De haverpacht van Pijnacker – Stadsarchief Delft
Voorzijde van het register van de haverpacht en de erfhuur van Pijnacker, 1771 (Archief 1, inv.nr 1173)

Voorzijde van het register van de haverpacht en de erfhuur van Pijnacker, 1771 (Archief 1, inv.nr 1173)

Titelpagina van het register van de haverpacht en de erfhuur van Pijnacker, 1771 (Archief 1, inv.nr 1173)

Titelpagina van het register van de haverpacht en de erfhuur van Pijnacker, 1771 (Archief 1, inv.nr 1173)

13 juni 2023:

De haverpacht van Pijnacker

Dat je in het Stadsarchief informatie over Pijnacker vindt, is niet zo gek. In 1995 brengt de dan nog zelfstandige buurgemeente haar archieven onder in Delft. Maar ook lang daarvoor is hier al heel wat te vinden over Pijnacker. Dat is vooral een gevolg van de geldnood van keizer Karel V. Die krijgt in 1555 zijn financiën weer eens niet rond en daarom klopt hij bij de Hollandse steden aan om leningen.

Delft is bereid hem de kapitale som van 19.000 pond voor te schieten. De stad vraagt natuurlijk wel om een onderpand: een deel van de keizerlijke domeinen. Het beheer daarvan levert voldoende inkomsten op om de jaarlijkse rente te dekken, tot de hoofdsom van de lening wordt afgelost.

En zo int de thesaurier van Delft opeens een aantal belastingen en accijnzen die voorheen in de keizerlijke kas belandden. Hij exploiteert bijvoorbeeld de ambachtsheerlijkheid van Schoonderloo, bij Delfshaven. Daar mag het stadsbestuur de schout en de secretaris aanstellen en de inkomsten uit die ambten opstrijken. Ook de veerrechten en de biertol van Schoonderloo incasseert Delft, net als de visrechten in de Maas en in de Berkelse meren. Maar de grootste klap is de haverpacht van Pijnacker. Dat is een oeroude heffing op wat ooit het belangrijkste landbouwgewas van dit ambacht was. Oorspronkelijk wordt die voldaan in natura, door afdracht van een bepaald gedeelte van de oogst aan de graaf van Holland, die de haver voert aan zijn paarden.

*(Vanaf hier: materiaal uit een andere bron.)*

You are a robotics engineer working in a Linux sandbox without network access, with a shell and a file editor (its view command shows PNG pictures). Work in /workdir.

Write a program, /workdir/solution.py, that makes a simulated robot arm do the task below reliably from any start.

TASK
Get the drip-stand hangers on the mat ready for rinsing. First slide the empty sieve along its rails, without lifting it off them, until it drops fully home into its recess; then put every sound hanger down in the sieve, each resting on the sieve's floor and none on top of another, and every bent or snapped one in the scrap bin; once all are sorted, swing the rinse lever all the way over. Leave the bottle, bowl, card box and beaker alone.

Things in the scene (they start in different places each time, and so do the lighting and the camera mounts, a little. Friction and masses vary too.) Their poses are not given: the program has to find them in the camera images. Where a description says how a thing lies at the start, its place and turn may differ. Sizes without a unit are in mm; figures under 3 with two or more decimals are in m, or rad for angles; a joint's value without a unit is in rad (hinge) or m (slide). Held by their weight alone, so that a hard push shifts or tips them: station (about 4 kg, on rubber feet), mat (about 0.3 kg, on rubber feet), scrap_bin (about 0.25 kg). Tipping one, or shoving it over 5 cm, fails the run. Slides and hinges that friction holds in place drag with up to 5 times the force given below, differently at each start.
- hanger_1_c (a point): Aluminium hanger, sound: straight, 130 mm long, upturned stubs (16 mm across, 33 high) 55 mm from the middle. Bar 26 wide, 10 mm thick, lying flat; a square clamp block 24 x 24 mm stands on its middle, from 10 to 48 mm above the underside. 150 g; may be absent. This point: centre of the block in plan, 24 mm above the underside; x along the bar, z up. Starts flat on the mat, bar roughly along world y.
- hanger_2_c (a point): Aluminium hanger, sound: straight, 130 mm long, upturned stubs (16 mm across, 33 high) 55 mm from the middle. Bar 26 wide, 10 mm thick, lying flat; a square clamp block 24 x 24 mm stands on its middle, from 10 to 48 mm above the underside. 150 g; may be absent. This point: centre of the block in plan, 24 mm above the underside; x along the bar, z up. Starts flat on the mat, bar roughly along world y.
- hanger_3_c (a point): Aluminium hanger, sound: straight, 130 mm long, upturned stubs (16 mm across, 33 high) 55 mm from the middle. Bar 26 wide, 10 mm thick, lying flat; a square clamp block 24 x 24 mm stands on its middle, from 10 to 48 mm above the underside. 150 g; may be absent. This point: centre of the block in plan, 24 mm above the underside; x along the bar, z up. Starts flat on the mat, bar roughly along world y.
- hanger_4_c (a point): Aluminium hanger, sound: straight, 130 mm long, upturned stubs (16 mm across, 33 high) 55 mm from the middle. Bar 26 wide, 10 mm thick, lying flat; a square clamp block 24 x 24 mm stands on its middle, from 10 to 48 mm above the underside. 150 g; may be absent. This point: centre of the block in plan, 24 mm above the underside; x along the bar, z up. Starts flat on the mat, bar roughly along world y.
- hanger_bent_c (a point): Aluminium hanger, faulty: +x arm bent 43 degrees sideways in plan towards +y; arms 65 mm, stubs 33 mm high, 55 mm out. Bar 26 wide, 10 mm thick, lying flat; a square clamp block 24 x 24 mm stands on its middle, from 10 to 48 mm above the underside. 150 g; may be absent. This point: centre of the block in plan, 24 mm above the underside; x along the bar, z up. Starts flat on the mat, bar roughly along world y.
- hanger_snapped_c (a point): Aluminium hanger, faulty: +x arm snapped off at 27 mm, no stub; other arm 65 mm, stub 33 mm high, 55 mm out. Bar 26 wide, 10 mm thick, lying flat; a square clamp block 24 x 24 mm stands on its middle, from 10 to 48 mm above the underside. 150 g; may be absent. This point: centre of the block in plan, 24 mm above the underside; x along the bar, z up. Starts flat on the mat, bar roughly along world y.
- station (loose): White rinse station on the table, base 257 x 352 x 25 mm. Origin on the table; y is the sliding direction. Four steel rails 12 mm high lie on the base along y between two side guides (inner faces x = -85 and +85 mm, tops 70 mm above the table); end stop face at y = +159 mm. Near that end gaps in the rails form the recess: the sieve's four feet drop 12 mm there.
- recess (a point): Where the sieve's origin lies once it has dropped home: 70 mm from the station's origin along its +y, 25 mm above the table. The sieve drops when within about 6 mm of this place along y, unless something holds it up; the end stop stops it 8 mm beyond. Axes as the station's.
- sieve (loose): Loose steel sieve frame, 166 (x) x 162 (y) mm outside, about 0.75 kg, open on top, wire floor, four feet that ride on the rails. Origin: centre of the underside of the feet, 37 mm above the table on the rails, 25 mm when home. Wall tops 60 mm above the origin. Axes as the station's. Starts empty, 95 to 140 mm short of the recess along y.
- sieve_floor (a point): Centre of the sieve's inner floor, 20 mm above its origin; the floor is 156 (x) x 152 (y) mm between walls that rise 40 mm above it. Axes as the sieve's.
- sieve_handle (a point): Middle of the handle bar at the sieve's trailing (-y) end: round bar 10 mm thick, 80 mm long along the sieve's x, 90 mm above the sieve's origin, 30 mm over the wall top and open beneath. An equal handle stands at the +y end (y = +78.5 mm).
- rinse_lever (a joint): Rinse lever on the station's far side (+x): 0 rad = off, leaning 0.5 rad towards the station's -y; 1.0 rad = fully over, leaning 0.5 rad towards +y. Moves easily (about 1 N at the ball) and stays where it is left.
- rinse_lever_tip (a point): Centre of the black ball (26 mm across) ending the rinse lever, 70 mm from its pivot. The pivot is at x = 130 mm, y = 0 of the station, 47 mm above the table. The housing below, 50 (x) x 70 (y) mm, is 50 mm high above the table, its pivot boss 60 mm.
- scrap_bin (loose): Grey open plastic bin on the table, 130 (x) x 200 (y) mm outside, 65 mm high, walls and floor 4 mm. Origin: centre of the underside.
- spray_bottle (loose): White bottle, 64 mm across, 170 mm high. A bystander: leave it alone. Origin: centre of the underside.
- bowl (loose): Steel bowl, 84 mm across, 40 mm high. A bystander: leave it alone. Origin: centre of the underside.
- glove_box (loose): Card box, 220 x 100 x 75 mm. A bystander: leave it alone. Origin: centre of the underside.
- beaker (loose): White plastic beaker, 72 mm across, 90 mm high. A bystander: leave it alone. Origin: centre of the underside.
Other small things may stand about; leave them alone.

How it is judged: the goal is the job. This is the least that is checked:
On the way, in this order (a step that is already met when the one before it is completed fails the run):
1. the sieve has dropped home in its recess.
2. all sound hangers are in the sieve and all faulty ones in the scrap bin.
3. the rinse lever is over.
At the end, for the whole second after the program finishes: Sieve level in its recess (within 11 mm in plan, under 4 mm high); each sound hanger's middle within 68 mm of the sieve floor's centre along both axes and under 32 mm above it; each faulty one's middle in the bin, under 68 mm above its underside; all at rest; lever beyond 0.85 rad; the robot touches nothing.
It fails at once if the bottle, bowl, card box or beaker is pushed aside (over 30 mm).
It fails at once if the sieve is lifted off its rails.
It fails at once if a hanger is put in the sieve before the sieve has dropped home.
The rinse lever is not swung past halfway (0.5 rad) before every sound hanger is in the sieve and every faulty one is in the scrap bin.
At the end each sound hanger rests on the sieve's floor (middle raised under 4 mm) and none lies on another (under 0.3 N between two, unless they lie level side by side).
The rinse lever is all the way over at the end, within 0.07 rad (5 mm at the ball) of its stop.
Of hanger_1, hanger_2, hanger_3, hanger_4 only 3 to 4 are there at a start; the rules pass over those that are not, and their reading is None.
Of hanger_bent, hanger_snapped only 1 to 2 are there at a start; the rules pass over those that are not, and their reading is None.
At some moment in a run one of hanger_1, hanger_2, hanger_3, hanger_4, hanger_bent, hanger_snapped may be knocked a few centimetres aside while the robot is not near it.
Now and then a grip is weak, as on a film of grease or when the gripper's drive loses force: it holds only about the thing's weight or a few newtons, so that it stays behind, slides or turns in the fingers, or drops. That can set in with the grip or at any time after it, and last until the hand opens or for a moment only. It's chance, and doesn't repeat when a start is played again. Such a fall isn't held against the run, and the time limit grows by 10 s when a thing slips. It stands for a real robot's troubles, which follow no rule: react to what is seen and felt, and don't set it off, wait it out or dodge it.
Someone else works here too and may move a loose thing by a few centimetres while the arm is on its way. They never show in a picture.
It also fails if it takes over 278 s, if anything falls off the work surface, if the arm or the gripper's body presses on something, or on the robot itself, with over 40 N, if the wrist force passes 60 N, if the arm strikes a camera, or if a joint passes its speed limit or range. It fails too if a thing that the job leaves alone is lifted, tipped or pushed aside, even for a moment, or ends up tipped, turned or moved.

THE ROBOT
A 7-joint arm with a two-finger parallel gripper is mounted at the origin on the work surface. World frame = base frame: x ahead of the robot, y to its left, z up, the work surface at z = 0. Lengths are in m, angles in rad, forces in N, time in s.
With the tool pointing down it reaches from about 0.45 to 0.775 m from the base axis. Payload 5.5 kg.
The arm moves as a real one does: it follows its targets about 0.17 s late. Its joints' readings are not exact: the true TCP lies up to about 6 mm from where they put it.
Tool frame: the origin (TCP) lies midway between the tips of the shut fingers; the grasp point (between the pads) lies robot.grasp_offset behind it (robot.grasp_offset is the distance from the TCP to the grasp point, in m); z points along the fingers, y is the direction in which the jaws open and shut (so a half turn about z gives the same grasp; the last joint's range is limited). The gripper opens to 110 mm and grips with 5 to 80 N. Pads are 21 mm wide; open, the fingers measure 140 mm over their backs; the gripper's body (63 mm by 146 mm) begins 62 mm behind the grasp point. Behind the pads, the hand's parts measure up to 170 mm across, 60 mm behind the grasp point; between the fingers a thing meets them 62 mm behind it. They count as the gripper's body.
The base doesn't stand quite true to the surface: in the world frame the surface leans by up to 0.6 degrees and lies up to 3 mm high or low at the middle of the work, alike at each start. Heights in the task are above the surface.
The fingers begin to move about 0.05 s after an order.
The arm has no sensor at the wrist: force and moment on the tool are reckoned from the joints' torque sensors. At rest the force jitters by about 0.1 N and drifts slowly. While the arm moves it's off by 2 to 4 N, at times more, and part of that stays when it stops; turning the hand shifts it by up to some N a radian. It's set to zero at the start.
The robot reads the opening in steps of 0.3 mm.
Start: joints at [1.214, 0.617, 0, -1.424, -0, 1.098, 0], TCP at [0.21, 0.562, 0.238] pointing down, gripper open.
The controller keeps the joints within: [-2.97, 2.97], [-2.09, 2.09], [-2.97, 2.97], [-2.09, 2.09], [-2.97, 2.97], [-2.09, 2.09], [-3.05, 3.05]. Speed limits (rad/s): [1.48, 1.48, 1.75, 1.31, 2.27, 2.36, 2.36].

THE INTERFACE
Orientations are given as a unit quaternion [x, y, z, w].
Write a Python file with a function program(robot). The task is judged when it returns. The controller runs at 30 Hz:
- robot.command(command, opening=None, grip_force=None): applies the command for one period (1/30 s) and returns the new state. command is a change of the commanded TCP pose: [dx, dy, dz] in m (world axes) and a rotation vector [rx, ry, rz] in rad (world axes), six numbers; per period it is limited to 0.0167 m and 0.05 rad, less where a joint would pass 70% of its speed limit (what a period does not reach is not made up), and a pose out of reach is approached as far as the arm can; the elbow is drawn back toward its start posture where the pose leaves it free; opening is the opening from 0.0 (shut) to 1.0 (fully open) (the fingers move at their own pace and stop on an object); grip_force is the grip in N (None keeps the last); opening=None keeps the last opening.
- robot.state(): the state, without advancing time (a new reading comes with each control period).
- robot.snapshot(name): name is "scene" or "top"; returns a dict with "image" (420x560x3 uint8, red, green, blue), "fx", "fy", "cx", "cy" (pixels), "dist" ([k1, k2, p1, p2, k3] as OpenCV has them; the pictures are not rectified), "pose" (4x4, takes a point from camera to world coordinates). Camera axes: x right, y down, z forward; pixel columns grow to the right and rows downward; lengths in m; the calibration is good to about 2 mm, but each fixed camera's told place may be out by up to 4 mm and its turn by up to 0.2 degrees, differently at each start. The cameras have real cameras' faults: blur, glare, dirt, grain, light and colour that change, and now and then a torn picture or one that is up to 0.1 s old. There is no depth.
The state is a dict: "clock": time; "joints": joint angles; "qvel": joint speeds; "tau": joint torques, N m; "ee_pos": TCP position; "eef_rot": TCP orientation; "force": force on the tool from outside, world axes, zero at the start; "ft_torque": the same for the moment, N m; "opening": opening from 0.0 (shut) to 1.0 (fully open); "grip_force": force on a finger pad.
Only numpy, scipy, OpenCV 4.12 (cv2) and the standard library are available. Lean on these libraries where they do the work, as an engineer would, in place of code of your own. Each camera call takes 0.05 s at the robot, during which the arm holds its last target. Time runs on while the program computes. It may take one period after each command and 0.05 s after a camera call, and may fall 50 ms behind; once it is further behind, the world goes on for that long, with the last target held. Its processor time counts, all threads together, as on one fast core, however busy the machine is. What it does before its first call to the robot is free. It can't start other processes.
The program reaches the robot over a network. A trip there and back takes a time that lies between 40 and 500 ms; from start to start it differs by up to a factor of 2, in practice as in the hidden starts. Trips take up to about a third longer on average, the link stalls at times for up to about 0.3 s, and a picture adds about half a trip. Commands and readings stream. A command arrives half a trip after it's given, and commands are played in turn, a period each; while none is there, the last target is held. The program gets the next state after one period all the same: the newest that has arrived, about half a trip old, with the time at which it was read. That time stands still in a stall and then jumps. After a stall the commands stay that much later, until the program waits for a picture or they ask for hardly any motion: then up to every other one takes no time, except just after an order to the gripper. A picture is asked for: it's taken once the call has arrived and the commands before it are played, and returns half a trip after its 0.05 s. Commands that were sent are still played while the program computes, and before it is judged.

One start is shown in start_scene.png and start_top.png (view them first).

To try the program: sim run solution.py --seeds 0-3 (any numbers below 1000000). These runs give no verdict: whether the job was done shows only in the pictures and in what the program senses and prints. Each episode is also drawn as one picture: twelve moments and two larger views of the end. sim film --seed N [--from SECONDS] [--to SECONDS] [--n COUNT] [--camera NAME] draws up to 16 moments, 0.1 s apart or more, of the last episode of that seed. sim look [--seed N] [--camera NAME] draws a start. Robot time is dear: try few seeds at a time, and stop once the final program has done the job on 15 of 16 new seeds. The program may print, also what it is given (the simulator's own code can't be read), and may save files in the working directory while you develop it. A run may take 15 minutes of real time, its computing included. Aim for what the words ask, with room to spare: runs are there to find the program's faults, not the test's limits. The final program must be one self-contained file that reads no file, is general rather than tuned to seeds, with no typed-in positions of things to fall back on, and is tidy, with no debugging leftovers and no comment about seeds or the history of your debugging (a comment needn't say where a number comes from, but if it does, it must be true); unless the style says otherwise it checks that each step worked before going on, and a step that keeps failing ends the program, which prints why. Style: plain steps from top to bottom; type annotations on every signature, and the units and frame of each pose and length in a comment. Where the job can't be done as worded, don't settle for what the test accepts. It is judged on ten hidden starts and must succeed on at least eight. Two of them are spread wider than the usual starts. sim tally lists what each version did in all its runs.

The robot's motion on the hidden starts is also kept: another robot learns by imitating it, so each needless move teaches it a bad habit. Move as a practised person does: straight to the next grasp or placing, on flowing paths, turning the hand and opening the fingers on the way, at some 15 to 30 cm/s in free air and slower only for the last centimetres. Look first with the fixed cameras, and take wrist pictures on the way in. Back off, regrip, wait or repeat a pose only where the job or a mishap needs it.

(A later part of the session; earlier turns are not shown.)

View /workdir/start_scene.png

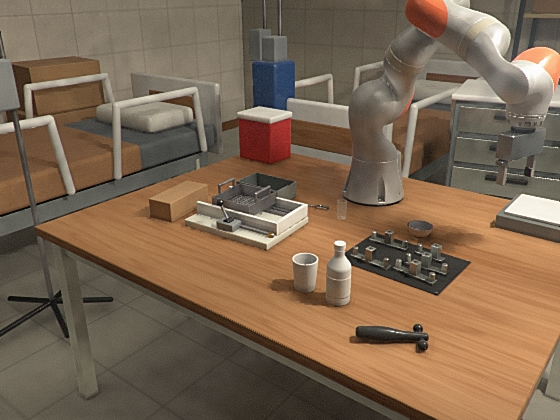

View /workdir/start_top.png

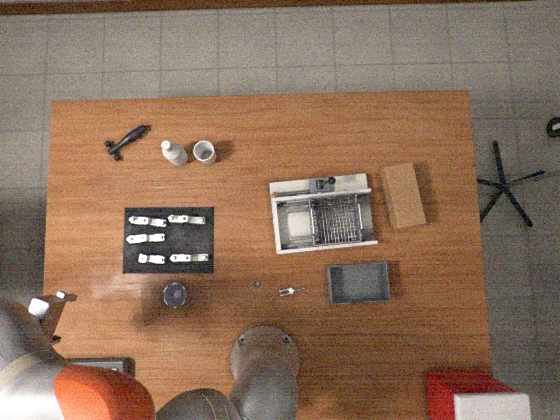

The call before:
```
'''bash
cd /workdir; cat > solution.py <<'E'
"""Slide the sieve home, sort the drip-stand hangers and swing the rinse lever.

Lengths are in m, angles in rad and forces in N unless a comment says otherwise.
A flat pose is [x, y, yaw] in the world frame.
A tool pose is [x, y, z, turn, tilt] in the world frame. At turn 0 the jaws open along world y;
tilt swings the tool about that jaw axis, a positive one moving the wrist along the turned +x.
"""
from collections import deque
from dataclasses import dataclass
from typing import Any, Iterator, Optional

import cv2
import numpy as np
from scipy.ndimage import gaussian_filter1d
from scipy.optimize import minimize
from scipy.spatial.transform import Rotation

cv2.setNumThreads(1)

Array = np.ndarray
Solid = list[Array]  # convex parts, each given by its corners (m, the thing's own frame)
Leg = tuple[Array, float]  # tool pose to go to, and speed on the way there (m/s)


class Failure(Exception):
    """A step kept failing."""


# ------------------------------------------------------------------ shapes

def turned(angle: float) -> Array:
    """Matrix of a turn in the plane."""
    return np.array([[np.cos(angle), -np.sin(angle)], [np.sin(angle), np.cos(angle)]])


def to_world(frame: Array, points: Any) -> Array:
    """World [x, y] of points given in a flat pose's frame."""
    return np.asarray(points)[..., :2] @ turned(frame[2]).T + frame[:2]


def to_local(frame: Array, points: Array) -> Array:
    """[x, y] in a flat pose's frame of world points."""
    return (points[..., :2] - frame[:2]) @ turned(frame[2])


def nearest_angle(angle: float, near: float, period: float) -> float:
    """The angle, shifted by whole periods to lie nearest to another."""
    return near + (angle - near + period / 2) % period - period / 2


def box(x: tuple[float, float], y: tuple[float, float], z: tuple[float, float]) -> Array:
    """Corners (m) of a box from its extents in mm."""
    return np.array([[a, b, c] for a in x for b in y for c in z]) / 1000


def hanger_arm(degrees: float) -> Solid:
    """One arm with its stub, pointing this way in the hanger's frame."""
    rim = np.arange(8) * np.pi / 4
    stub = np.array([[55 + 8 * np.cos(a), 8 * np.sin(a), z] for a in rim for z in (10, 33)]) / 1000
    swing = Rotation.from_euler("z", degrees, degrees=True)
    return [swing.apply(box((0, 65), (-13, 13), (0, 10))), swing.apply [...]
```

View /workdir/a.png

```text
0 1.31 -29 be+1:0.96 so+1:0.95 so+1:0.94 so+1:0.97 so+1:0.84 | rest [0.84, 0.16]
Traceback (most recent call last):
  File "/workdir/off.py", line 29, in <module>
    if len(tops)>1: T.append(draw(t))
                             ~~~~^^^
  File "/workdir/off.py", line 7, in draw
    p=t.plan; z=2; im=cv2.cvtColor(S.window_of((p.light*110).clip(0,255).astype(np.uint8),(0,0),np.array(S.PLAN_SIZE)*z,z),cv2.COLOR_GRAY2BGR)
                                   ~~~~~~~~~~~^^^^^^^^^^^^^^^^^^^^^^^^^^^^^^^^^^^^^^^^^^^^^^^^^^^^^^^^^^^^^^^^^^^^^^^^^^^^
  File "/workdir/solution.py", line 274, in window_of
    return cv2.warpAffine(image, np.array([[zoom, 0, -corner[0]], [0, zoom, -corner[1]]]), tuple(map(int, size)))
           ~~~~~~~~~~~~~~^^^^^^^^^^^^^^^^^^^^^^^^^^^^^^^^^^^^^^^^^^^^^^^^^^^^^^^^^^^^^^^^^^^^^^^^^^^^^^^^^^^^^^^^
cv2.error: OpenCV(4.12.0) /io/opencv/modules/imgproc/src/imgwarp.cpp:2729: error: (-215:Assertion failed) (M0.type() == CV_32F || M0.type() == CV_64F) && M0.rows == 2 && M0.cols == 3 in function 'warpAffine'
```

Met de opkomst van de geldeconomie wordt de haverpacht steeds vaker afgekocht en uiteindelijk is het een ‘gewone’ grondbelasting.

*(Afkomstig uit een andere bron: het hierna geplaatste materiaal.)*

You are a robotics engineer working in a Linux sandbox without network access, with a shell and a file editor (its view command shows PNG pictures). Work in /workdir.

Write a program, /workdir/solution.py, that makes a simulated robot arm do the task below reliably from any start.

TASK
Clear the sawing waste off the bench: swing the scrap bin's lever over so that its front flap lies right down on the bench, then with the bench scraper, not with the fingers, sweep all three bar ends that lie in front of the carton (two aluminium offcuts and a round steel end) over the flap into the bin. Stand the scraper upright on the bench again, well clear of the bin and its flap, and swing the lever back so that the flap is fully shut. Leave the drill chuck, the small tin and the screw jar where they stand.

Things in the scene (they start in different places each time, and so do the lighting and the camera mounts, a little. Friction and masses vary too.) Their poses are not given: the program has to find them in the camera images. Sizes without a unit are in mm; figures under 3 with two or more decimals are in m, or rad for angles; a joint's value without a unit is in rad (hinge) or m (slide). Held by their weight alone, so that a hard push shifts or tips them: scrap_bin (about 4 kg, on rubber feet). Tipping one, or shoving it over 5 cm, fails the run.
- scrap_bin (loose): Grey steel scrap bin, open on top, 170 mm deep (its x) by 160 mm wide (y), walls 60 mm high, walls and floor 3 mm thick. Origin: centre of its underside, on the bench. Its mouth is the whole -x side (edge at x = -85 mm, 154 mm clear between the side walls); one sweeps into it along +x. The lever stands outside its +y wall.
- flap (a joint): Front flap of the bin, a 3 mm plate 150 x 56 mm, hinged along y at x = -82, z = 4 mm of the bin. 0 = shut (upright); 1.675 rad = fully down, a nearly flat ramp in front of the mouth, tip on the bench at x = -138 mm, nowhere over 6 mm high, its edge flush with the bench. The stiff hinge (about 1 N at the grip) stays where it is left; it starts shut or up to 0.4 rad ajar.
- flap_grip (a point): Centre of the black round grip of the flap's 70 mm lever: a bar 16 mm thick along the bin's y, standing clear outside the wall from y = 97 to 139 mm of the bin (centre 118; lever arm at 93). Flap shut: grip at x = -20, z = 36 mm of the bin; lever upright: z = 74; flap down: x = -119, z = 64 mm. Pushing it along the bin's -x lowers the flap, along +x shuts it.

Zoals gezegd: Delft mag deze rechten exploiteren tot de lening wordt afgelost. Maar keizer Karel V en ook zijn zoon Filips II slagen daar niet in. En als in 1568 de Opstand tegen het Spaanse gezag uitbreekt, is de kans op aflossing definitief verkeken. De Staten van Holland eigenen zich de vorstelijke domeinen in het gewest toe en maken ze te gelde om de opstand tegen hun voormalige eigenaar te financieren. In 1583 verwerft Delft het onderpand definitief in eigendom als vergoeding voor de geleverde oorlogsinspanningen. Zodoende is de opbrengst van de haverpacht van Pijnacker tot de negentiende eeuw terug te vinden in de stadsrekeningen van Delft. Van tijd tot tijd legt de thesaurier een nieuw register aan waarin alle percelen en hun eigenaren staan, zodat hij weet wie hoeveel moet betalen – zoals dit fraaie exemplaar van 1771, in een met goud bestempelde band.